I was either nine or ten at the time, and I was the biscuit monitor at my primary school. So what is, or rather was, a biscuit monitor? Well, it’s like this.
At that time, every child in Britain was given a small bottle of
free milk at morning break. I gather it was to stop us getting rickets or
something. (Mrs Thatcher later put a stop to it, as Mrs Thatcher put a stop to
just about everything which had a whiff of altruism about it.) And along with
the milk we were offered a selection of biscuits (two as I recall – malted milk
with a cow embossed on them, and a wrapped, chocolate-covered confection
called, if I remember correctly, Choc-a-Doodles. They had a cartoon cockerel on
the wrapper, just to explain the otherwise arcane nature of the humorous name.

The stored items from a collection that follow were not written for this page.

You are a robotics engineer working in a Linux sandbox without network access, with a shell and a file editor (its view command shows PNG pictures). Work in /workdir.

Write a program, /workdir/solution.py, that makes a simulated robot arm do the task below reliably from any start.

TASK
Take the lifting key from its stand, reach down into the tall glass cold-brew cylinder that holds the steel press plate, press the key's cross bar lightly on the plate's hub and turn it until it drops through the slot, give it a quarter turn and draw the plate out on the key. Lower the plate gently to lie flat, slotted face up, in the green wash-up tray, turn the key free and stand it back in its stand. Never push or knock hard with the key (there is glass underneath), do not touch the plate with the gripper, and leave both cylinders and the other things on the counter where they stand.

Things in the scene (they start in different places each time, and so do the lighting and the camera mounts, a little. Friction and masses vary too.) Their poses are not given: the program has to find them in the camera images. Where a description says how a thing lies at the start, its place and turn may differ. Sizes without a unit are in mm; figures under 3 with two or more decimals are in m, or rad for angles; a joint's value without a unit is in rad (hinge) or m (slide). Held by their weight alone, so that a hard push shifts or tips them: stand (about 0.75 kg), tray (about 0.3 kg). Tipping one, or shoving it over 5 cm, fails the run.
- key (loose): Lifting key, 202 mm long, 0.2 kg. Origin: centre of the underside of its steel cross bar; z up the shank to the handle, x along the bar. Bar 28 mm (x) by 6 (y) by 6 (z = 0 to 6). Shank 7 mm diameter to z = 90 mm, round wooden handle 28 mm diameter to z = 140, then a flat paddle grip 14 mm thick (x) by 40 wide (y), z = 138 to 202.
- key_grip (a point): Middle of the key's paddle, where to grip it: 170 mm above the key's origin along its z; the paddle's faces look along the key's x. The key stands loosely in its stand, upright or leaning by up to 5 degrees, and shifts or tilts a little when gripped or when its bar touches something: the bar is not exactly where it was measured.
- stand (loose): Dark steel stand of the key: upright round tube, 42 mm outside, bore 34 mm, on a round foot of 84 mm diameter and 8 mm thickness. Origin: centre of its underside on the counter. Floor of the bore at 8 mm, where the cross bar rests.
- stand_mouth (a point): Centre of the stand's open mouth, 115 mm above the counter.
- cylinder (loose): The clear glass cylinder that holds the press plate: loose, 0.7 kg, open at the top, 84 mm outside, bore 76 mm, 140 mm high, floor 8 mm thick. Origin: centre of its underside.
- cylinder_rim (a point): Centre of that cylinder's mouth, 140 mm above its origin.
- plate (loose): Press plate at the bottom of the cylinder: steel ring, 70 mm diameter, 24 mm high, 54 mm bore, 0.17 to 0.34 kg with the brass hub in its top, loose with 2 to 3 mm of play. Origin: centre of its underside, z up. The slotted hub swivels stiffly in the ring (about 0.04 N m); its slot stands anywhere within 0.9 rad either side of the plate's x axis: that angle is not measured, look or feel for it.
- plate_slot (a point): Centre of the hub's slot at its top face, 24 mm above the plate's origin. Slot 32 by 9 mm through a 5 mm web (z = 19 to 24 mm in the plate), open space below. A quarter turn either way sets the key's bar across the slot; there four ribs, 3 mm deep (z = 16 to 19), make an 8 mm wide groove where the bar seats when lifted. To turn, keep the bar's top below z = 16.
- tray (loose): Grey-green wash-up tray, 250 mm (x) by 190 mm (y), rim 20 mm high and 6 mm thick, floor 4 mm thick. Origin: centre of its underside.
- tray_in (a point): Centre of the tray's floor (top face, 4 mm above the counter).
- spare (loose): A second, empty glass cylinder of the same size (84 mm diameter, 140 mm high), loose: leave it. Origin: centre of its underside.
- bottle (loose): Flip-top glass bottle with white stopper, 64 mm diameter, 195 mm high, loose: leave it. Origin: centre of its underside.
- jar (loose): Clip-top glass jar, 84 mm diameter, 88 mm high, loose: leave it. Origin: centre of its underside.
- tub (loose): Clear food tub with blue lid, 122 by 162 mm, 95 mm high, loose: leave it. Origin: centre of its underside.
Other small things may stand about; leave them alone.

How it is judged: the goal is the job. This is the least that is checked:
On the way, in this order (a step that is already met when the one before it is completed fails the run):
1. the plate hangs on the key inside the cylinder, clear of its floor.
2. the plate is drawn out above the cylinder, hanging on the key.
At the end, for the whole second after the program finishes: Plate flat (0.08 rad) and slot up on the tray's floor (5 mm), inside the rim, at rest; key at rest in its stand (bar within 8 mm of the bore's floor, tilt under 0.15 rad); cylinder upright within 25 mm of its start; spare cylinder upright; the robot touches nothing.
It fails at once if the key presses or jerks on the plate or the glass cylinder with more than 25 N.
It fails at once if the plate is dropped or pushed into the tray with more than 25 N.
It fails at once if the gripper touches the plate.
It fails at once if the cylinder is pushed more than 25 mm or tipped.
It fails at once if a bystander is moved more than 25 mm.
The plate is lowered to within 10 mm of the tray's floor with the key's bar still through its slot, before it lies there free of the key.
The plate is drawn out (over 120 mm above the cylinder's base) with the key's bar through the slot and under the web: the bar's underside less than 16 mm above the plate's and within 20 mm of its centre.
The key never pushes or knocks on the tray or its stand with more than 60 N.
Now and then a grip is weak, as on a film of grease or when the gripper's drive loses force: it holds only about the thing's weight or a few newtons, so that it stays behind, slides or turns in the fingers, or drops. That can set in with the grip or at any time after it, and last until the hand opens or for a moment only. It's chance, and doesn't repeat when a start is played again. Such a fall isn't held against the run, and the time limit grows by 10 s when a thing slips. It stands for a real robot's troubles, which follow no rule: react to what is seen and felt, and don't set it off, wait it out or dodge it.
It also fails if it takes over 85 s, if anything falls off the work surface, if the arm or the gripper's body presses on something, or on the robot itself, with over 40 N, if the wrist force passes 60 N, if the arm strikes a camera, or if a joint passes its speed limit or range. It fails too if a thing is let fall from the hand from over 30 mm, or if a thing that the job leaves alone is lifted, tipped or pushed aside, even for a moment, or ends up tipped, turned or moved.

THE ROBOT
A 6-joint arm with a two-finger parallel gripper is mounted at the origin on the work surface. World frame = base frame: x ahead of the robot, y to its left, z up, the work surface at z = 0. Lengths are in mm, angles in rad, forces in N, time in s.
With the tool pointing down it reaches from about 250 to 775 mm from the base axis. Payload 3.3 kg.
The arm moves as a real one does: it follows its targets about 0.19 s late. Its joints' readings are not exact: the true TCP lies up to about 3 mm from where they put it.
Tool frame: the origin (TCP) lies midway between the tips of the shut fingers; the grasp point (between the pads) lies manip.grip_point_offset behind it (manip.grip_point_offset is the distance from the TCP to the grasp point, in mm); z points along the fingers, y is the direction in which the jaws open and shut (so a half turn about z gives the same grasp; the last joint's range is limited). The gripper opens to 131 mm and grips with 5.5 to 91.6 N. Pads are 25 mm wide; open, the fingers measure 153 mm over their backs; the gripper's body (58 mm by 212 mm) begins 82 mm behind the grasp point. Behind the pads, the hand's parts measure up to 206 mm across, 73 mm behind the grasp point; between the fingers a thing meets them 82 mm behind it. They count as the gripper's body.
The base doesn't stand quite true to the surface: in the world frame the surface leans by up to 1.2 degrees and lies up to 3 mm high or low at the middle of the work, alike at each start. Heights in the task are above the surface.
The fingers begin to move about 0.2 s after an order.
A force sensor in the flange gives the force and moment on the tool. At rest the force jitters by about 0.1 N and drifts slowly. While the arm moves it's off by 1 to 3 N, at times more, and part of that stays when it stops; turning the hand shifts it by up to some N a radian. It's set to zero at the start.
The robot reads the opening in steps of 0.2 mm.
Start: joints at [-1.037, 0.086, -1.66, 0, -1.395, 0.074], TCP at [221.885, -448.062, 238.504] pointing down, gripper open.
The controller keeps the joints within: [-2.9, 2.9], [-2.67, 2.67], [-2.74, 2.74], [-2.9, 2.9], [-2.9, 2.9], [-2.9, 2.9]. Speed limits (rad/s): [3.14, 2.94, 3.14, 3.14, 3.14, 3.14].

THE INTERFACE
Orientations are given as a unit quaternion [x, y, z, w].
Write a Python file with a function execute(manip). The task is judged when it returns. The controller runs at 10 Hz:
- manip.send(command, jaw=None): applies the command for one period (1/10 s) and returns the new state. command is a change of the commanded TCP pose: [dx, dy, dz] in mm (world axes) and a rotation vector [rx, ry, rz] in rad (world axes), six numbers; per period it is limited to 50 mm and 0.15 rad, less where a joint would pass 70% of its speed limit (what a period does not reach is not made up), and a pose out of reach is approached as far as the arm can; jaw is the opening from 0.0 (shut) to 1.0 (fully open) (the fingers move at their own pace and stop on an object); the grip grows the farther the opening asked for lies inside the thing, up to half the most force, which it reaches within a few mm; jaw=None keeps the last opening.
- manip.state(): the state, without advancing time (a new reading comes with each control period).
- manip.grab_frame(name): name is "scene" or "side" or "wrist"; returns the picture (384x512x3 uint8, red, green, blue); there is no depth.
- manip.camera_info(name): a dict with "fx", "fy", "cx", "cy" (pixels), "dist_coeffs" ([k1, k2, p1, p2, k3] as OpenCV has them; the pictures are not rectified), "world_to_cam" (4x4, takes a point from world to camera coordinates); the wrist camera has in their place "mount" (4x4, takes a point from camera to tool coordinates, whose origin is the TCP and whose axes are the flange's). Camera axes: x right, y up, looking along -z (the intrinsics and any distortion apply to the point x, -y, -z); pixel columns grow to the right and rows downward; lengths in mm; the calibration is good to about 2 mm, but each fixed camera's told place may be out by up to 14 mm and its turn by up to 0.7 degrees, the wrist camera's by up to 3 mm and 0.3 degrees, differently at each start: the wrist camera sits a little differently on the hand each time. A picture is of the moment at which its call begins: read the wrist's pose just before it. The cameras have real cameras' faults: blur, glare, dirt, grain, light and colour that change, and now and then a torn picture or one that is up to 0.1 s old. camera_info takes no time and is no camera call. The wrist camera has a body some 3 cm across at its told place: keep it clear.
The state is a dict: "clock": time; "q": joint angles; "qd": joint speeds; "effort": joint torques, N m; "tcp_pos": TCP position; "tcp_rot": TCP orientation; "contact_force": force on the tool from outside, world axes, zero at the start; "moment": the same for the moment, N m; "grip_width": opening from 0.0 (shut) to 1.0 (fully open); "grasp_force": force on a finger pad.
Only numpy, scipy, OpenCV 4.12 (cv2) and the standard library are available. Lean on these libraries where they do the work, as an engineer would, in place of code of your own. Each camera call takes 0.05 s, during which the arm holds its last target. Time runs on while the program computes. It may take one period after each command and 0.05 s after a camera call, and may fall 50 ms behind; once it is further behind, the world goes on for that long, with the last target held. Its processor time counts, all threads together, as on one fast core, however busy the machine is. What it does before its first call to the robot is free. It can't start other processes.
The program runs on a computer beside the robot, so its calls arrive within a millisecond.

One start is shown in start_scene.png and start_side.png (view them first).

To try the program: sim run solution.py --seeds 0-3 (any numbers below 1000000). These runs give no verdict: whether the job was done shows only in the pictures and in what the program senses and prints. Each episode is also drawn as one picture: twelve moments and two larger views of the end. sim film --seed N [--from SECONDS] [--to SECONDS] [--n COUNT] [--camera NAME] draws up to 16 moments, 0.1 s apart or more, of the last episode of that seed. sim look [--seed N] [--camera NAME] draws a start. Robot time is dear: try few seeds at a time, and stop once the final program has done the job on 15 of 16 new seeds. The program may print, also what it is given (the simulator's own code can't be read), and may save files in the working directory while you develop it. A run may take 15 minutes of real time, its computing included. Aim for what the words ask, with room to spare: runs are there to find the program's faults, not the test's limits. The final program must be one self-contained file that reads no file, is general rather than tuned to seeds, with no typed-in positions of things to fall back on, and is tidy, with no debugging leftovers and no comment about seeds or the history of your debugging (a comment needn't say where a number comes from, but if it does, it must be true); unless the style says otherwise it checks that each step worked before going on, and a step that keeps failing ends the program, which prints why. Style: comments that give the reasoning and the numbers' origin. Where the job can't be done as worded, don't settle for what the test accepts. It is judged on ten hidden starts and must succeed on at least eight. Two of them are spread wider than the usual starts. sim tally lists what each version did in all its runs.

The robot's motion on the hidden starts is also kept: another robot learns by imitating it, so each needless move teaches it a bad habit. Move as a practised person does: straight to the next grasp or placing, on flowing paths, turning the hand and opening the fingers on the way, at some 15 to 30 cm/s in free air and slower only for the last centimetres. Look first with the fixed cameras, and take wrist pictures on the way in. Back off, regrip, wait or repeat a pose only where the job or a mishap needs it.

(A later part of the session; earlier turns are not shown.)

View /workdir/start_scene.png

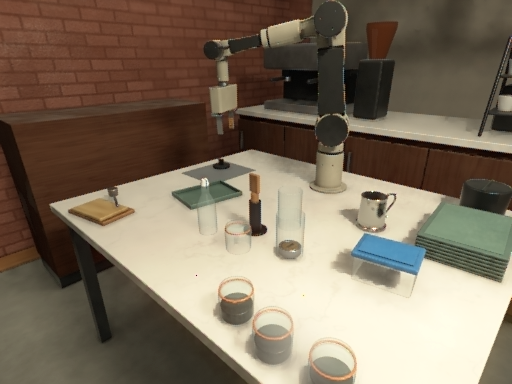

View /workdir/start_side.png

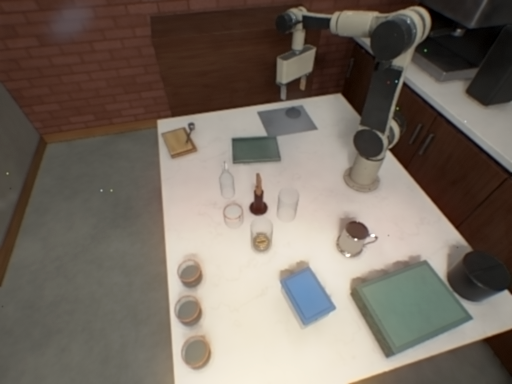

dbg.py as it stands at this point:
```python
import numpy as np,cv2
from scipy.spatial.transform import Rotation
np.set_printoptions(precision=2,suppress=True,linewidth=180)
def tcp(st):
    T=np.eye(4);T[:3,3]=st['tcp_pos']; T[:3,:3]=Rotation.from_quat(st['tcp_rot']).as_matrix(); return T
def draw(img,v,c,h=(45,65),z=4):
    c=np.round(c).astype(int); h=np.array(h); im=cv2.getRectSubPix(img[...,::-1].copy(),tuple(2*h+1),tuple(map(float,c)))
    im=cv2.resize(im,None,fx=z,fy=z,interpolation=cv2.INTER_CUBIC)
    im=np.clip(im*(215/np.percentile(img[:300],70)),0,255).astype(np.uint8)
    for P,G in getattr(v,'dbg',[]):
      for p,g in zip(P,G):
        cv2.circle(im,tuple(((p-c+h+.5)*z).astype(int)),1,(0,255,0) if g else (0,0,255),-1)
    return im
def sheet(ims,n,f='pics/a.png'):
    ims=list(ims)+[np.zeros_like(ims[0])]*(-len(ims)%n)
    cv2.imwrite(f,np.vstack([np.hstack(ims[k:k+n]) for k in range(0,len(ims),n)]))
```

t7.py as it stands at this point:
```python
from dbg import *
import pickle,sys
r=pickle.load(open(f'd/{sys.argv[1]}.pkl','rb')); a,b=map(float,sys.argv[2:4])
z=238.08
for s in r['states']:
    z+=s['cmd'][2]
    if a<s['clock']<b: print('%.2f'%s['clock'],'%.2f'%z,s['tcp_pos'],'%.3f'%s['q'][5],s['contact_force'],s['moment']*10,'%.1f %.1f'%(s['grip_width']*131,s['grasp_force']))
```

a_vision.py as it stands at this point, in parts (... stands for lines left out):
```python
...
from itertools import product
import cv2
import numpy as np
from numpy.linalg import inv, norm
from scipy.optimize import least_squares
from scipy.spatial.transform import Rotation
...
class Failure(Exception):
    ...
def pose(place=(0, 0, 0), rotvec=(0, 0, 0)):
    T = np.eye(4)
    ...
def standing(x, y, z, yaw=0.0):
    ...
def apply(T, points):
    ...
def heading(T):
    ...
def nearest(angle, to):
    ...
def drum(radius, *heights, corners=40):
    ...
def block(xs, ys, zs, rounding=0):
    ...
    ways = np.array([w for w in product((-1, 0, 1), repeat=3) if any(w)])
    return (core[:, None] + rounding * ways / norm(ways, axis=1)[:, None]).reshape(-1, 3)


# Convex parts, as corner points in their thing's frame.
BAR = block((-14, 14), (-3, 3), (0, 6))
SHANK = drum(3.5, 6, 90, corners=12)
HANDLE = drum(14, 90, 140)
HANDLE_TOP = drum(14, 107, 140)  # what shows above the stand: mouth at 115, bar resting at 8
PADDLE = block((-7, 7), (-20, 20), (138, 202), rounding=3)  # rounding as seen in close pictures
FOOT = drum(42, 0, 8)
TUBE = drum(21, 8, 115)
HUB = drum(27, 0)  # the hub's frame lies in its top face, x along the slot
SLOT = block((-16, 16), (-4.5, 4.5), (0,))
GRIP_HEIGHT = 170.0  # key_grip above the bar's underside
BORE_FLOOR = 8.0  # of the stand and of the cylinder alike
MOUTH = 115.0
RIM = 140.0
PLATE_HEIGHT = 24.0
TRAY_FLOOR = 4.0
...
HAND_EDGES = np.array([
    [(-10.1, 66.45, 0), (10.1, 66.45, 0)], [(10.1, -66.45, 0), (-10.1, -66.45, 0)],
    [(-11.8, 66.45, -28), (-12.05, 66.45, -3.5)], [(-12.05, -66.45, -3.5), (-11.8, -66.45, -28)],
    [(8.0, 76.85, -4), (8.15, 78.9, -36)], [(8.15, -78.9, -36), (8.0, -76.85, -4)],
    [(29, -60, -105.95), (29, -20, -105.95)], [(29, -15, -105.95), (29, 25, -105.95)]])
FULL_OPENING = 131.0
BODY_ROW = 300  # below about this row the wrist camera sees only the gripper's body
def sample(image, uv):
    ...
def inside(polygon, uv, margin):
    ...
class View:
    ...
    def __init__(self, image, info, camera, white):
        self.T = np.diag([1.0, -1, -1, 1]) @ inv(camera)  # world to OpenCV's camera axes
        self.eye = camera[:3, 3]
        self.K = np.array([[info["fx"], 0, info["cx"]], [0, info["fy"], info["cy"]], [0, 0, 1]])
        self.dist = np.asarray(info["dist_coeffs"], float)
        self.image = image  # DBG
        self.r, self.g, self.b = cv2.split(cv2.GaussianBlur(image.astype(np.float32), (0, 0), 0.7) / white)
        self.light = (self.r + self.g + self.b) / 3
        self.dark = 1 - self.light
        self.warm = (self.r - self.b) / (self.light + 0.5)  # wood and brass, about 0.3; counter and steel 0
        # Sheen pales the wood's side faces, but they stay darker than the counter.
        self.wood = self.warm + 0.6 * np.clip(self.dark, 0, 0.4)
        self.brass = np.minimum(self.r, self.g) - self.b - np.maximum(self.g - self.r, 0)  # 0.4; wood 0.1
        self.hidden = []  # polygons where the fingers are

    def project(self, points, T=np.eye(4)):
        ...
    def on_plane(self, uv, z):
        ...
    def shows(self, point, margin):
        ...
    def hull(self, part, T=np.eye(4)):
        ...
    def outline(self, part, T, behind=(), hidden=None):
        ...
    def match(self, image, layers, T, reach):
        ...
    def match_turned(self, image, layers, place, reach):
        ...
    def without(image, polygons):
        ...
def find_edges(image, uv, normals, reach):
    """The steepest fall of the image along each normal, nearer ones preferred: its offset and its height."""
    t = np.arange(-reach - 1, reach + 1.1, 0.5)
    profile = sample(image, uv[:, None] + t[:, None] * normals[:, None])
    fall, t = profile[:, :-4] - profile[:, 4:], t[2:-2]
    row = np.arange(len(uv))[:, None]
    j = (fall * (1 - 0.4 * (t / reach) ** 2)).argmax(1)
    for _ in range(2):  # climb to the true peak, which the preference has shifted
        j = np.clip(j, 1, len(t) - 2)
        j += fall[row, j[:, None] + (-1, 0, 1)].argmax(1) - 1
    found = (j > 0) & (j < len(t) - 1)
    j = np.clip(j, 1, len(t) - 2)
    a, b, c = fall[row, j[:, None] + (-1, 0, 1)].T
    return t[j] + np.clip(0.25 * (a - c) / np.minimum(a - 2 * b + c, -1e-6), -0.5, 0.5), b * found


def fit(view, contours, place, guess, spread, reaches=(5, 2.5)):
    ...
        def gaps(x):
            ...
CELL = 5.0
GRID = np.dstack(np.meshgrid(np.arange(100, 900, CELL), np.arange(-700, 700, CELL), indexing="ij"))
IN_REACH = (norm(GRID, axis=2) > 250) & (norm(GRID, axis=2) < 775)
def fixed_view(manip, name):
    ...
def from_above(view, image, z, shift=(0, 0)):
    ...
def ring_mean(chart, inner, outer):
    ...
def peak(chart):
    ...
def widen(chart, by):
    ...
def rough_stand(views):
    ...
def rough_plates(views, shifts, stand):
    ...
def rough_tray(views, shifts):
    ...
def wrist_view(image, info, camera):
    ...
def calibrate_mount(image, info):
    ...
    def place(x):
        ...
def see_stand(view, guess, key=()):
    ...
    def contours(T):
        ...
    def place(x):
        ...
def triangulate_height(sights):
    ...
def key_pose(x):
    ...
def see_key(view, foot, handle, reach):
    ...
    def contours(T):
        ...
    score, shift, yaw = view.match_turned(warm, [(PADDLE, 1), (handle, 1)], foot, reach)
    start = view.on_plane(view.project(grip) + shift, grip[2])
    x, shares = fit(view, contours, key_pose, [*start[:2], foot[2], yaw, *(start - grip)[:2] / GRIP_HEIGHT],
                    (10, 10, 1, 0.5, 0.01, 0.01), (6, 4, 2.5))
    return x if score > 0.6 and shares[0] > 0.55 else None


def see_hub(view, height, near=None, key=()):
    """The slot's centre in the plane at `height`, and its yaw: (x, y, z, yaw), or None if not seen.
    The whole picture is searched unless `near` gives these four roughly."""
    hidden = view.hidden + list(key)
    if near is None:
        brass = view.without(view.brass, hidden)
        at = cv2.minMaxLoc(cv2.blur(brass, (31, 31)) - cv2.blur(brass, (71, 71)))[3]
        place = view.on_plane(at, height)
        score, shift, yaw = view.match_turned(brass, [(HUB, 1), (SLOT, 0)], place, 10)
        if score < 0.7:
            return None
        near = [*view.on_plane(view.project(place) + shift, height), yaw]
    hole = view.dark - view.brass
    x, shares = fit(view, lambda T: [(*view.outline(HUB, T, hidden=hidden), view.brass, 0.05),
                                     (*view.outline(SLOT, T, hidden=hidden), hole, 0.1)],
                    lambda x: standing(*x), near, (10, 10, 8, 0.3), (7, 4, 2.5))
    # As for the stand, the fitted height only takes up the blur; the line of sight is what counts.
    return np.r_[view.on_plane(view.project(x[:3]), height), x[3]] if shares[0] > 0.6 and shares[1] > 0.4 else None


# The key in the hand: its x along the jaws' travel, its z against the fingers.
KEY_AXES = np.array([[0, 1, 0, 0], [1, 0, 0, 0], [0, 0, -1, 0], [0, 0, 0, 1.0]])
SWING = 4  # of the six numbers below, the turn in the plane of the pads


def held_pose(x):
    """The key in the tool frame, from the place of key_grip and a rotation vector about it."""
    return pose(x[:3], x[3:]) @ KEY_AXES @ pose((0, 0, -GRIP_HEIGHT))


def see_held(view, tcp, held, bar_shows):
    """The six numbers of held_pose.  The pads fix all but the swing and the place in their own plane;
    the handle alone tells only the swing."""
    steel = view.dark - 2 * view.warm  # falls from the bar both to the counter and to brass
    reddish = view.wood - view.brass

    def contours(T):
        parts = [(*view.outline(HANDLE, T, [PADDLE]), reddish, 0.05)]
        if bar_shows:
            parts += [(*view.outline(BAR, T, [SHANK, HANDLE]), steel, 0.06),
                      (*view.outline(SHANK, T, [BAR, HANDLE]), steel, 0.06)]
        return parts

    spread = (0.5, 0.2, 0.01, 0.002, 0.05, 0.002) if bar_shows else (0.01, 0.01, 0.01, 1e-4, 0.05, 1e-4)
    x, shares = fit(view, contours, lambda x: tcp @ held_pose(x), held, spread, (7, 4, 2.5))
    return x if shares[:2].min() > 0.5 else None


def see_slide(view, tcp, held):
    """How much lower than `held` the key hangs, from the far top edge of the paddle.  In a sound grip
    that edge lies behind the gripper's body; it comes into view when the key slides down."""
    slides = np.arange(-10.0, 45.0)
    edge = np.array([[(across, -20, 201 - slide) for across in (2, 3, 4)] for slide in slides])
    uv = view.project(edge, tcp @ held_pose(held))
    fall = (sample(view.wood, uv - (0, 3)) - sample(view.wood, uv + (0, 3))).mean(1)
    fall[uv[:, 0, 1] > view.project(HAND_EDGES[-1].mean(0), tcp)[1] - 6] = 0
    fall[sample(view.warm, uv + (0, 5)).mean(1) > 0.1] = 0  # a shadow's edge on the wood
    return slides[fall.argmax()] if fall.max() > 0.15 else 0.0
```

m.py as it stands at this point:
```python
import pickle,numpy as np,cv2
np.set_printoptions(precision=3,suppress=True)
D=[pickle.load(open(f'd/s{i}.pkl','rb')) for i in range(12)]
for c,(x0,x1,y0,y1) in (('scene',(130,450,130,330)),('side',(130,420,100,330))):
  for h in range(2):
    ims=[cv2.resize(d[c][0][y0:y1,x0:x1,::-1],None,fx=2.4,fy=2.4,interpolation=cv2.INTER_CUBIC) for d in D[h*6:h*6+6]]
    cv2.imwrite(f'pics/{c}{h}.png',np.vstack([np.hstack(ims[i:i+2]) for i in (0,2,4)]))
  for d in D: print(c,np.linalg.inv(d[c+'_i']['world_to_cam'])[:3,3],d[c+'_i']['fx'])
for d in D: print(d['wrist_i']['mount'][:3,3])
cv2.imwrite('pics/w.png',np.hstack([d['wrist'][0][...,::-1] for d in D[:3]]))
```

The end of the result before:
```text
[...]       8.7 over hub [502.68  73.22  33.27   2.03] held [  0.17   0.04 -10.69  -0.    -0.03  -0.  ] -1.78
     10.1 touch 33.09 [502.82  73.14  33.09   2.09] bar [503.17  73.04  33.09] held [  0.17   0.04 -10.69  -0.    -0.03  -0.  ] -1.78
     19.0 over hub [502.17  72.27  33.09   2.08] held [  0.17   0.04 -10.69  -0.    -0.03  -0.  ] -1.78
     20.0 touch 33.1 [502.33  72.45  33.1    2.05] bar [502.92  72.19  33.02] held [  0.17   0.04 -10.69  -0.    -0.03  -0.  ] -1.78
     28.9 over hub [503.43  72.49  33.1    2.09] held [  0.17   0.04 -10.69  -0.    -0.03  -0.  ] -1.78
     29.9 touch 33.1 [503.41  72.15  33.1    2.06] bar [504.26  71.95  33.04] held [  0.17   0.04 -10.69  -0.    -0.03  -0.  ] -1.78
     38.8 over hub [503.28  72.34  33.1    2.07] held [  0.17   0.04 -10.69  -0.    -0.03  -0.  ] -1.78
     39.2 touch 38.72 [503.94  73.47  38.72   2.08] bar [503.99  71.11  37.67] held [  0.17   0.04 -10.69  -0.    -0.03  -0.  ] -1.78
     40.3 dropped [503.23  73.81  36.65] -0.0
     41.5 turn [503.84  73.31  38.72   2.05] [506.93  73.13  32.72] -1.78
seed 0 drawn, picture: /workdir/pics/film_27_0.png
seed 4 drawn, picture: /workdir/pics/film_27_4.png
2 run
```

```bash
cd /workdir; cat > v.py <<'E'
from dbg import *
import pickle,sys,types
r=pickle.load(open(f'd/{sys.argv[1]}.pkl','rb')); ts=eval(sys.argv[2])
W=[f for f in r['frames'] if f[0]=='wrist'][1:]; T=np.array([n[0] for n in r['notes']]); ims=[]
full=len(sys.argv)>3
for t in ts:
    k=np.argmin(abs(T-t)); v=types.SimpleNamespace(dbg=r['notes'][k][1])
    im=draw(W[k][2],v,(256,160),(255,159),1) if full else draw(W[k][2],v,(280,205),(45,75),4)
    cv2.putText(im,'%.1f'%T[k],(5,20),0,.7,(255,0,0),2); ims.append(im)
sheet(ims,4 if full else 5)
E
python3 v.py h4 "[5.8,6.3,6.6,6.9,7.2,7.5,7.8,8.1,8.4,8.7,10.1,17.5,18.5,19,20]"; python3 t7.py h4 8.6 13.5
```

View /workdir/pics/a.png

Maybe they should have been called Choc-a-Doodle-Dos, but I expect the wrapper
wasn’t big enough.)
Anyway, the biscuits weren’t free; they had to be paid for
at a nominal price, and one child was selected to take charge of the biscuit
box and sell the comestibles. That was me.
Problem: I didn’t get enough pocket money to afford such
luxuries as biscuits at morning break time, and I suppose it should come as no
surprise that I felt some slight sting of deprivation and injustice when I saw
the other kids freely producing their pennies and munching happily on the sweet
reward. So what did I do? I decided that as there were no teachers around while
the biscuits were being dispensed, I’d simply help myself to one every now and then
(probably every day, if I’m to be belatedly honest.)
Second problem: Nobody had explained to me that there was
such a thing as stocktaking or how it worked. I had no idea that there would be
a weasly teacher somewhere counting the stock and counting the money and
putting the figures together and discovering that two and two make three. Which
they don’t, and which is why I was stopped one day and told to empty my
pockets. I hadn’t eaten the Choc-a-Doodle that day; it was in my pocket… Damn!
I was told that I would be seen by the headmaster in his office later.
And so it came to pass, only the headmaster wasn’t alone in his office; my mother was there, too. She was sitting in a
chair, sobbing.
‘You black-hearted little villain,’ intoned the headmaster.
‘Look what your depraved and dastardly deed has done to your poor mother. It
has heaped upon her such disgrace and distress as the day would quake to look
on, and she such a fine, upstanding woman who deserves better than your
wretched little self is capable of giving her. I hope you are truly ashamed.’
Or words to that effect.
‘But she isn’t upstanding, sir,’ I replied. ‘She’s sitting
down.’
(No I didn’t. I made that bit up because I just realised it’s
what I should have said.)
I must admit, I did feel ashamed, although mostly because it
seemed the right thing to feel in the circumstances. I didn’t really understand
why my mother should have been so upset. She hadn’t stolen anything, had she, so
what was her problem? Still, at least I wasn't consigned to a life of toil and turmoil in a penal colony in New South Wales, as my sheep-stealing peasant forebears had been.
So did it cure me of stealing? More or less, but mostly it
taught me that if I were going to do something against the rules, or the
regulations, or the law, or whatever, I would need to be more circumspect. I
would need to consider all the ways that my action might be found out and
proceed accordingly, and to work out a variety of means by which I might
wriggle out of retribution should I be discovered. And it’s mostly worked.